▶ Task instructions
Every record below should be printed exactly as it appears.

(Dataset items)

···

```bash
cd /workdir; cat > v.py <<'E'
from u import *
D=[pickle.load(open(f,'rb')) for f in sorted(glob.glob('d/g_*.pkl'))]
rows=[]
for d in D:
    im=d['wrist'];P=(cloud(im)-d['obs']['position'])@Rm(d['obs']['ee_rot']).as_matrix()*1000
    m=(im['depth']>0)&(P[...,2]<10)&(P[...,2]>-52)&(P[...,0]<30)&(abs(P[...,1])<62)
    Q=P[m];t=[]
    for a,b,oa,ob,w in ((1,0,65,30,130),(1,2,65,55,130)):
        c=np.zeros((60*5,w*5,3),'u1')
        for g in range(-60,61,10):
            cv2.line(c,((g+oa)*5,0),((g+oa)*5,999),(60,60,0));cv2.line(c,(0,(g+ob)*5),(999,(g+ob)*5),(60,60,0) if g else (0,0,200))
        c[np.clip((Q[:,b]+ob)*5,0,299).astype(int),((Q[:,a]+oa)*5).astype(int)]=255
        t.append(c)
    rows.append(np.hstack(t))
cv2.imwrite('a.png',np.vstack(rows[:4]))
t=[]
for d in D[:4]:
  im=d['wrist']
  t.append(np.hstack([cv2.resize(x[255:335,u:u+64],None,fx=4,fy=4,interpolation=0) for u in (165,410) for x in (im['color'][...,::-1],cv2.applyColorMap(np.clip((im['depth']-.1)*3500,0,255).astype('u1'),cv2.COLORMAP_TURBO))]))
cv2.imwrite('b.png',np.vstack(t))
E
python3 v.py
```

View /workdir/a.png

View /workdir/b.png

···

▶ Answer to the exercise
```bash
cd /workdir; cat > v.py <<'E'
from u import *
D=[pickle.load(open(f,'rb')) for f in sorted(glob.glob('d/g_*.pkl'))]
rows=[]
for d in D:
    im=d['wrist'];P=(cloud(im)-d['obs']['position'])@Rm(d['obs']['ee_rot']).as_matrix()*1000
    m=(im['depth']>0)&(P[...,2]<10)&(P[...,2]>-52)&(P[...,0]<30)&(abs(P[...,1])<62)
    Q=P[m];t=[]
    for a,b,oa,ob,w in ((1,0,65,30,130),(1,2,65,55,130)):
        c=np.zeros((60*5,w*5,3),'u1')
        for g in range(-60,61,10):
            cv2.line(c,((g+oa)*5,0),((g+oa)*5,999),(60,60,0));cv2.line(c,(0,(g+ob)*5),(999,(g+ob)*5),(60,60,0) if g else (0,0,200))
        c[np.clip((Q[:,b]+ob)*5,0,299).astype(int),((Q[:,a]+oa)*5).astype(int)]=255
        t.append(c)
    rows.append(np.hstack(t))
cv2.imwrite('a.png',np.vstack(rows[:4]))
t=[]
for d in D[:4]:
  im=d['wrist']
  t.append(np.hstack([cv2.resize(x[255:335,u:u+64],None,fx=4,fy=4,interpolation=0) for u in (165,410) for x in (im['color'][...,::-1],cv2.applyColorMap(np.clip((im['depth']-.1)*3500,0,255).astype('u1'),cv2.COLORMAP_TURBO))]))
cv2.imwrite('b.png',np.vstack(t))
E
python3 v.py
```

View /workdir/a.png

View /workdir/b.png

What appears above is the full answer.